Among the questions and issues that likely will arise are:

  • Who is responsible if a driver falls asleep and the vehicle’s driver monitoring systems fails to wake up the driver?
    • Can a driver legally rely on this feature (or lane or brake assist) and sue the manufacturer when the car does not alert him or her to a hazard?
    • Should the driver be absolved of his or her own negligence?

  • Can a manufacturer be subject to liability for not preventing an accident, even though its technology did not cause the harm?

  • What happens when the AV follows the driving rules of the road and other drivers do not? For example, the AV:
    • Drives the posted speed on the highway when the flow of traffic is faster
    • Slows to a stop at a yellow light
    • Stops for a full three seconds at a stop sign.

  • Negligent entrustment − can an owner of an AV be liable for loaning the AV to an operator unfamiliar with the automated features and an accident occurs?

  •  Can a driver operate an AV while intoxicated? 

Making the Rules
The immediate question is how liability will be addressed over the next several decades as we transition to the use of fully automated cars. During this period, humans and self-driving cars will share the roads and the responsibility for and control over driving decisions. Under general tort law principles, the element of control is likely to be determinative. The question of how much control the operator had or should have had over the car at the time of the accident will control in determining whether the operator could have prevented the accident. 

Traditionally, car accidents are assessed through the lens of driver negligence, with the potential for product liability only when a defect in the car causes the accident or is alleged to have exacerbated the injuries. A manufacturer has never had a duty “to design an accident-proof or fool-proof vehicle.” Some suggest negligence should govern liability for car accidents, whether due to the decision-making of autonomous vehicles or human drivers. A negligence assessment would focus on whether the car’s decision or act showed a lack of reasonable care under the circumstances, not whether the computer could have been better designed. After an accident, a car’s programming can be updated to account for any new information gained to help AVs make better decisions going forward. 

Analyzing a Potential Analogy
Numerous theories have been proffered on what courts can and should use as an analogy for autonomous vehicles for liability purposes. These include analogies with elevators, autopilot systems and human beings. In his book Putting the Reins on Autonomous Vehicle Liability (North Carolina Journal of Law & Technology, Vol. 19, December 2017), David King proposes we analogize AV liability with how courts handle a long history of accidents involving equine transportation. According to King, comparing autonomous vehicles with transportation by horse is a superior yet overlooked analogy for liability purposes. 

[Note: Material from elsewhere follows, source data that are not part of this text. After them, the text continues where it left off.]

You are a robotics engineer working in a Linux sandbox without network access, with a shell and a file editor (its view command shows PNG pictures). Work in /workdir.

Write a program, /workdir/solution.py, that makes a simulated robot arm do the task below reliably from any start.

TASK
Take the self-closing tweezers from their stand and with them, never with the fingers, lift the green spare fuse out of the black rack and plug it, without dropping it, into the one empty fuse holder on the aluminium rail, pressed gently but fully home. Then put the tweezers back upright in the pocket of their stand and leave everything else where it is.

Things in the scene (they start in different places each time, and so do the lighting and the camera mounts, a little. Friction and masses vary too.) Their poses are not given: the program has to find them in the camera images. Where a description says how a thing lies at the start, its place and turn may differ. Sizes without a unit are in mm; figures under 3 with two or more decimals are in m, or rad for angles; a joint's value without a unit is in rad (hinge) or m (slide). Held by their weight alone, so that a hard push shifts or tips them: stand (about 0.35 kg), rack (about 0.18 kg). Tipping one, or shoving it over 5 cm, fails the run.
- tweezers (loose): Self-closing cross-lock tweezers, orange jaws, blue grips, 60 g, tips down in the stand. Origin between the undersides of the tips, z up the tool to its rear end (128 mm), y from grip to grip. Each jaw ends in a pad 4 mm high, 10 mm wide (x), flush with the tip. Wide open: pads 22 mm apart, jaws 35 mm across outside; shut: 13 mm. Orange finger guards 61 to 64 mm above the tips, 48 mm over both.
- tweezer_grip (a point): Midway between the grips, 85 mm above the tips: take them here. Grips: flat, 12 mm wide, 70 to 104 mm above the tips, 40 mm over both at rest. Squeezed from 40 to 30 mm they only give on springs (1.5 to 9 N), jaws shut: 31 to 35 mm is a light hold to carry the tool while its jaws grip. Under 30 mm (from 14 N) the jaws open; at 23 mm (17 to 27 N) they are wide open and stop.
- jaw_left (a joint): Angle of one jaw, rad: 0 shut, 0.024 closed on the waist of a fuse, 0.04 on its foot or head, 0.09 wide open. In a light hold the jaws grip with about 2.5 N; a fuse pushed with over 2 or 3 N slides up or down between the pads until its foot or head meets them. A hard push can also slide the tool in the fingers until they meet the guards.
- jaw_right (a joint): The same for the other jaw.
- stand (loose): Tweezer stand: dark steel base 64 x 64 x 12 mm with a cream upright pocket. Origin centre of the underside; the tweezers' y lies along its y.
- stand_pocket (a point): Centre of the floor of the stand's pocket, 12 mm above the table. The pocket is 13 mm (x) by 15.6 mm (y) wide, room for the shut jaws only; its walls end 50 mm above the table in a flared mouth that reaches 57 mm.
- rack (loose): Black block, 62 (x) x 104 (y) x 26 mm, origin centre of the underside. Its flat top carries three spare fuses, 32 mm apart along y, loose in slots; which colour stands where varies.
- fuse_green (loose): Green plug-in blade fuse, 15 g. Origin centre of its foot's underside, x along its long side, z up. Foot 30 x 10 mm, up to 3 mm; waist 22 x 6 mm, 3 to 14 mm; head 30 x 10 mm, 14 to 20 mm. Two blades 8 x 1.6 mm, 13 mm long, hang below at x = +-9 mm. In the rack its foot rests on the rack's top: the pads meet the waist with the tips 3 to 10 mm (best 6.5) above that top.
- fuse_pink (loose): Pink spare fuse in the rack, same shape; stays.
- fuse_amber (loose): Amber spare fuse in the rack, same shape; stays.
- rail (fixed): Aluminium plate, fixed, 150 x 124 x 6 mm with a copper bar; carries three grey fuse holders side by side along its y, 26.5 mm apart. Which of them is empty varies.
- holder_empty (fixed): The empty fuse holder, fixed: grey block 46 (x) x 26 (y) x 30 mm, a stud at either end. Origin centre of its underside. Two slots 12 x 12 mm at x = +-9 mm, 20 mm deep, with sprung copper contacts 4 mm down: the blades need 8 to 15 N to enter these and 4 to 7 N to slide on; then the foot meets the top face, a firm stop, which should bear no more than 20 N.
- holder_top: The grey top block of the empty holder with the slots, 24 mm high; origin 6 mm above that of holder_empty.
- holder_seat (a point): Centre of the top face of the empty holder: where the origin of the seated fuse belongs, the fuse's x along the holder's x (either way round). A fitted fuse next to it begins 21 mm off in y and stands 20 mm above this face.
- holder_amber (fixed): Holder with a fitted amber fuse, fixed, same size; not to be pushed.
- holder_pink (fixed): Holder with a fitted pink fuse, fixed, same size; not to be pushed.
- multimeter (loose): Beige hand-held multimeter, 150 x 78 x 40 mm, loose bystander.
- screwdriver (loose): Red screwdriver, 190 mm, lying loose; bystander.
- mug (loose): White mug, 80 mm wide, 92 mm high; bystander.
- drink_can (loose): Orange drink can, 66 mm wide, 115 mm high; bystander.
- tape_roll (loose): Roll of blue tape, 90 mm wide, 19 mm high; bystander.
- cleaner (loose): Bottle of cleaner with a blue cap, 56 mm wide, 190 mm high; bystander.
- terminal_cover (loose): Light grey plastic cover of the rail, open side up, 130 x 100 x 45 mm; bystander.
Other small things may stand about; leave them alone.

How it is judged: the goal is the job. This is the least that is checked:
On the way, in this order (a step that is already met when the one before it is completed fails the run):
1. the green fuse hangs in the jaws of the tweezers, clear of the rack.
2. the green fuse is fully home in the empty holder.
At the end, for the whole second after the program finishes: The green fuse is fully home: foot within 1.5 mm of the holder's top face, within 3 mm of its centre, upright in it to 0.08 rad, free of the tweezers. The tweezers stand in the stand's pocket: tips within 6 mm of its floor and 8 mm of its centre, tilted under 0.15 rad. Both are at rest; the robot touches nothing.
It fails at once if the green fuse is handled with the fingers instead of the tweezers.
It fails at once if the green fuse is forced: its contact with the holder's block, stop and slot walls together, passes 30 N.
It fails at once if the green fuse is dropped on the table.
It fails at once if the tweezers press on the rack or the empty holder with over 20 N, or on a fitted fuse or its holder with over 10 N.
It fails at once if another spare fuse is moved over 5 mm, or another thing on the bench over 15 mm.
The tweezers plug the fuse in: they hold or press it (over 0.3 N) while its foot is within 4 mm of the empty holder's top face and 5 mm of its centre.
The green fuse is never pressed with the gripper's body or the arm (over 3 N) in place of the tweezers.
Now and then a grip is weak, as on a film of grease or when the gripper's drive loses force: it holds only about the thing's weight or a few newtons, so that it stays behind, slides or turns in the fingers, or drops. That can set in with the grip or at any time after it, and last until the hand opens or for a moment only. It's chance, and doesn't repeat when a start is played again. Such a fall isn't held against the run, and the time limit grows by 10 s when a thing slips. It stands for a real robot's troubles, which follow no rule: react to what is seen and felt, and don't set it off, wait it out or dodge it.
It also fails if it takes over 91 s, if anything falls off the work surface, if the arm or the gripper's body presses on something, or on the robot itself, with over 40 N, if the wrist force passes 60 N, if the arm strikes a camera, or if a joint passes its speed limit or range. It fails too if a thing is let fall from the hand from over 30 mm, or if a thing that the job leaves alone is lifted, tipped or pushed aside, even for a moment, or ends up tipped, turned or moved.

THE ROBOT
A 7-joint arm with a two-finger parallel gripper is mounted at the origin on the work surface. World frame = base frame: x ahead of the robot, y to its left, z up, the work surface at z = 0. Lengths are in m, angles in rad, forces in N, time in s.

Both horses and self-driving cars can perceive their environment, misunderstand their surroundings, and make dangerous maneuvers independent of the human operator’s will. For example, in Alpha Construction v. Brannon, 337 SW2d 790 (Ky. 1960), a horse walking on the side of a road was frightened by loud noises from a truck and galloped into the street causing an accident; in one of two fatal Tesla accidents in Florida in March 2019, the autonomous vehicle “saw” a white truck against a bright sky, thought it was not dangerous and drove straight into the truck.

King analogizes in both cases a failure to make what most humans would consider a common-sense interpretation of the dangers. The resulting maneuvers were caused by a lack of adequate intelligence to genuinely understand the surroundings. Horses and autonomous vehicles are property, owned and operated by regular consumers who can lend or lease them to another.

 As the transportation industry evolves to embrace new technologies and products, lawyers representing clients in the industry need to understand new and changing laws, including emerging torts. Only with an understanding of potential claims and defenses can we effectively serve the ever-expanding groups of clients in litigation arising out of personal injury accidents.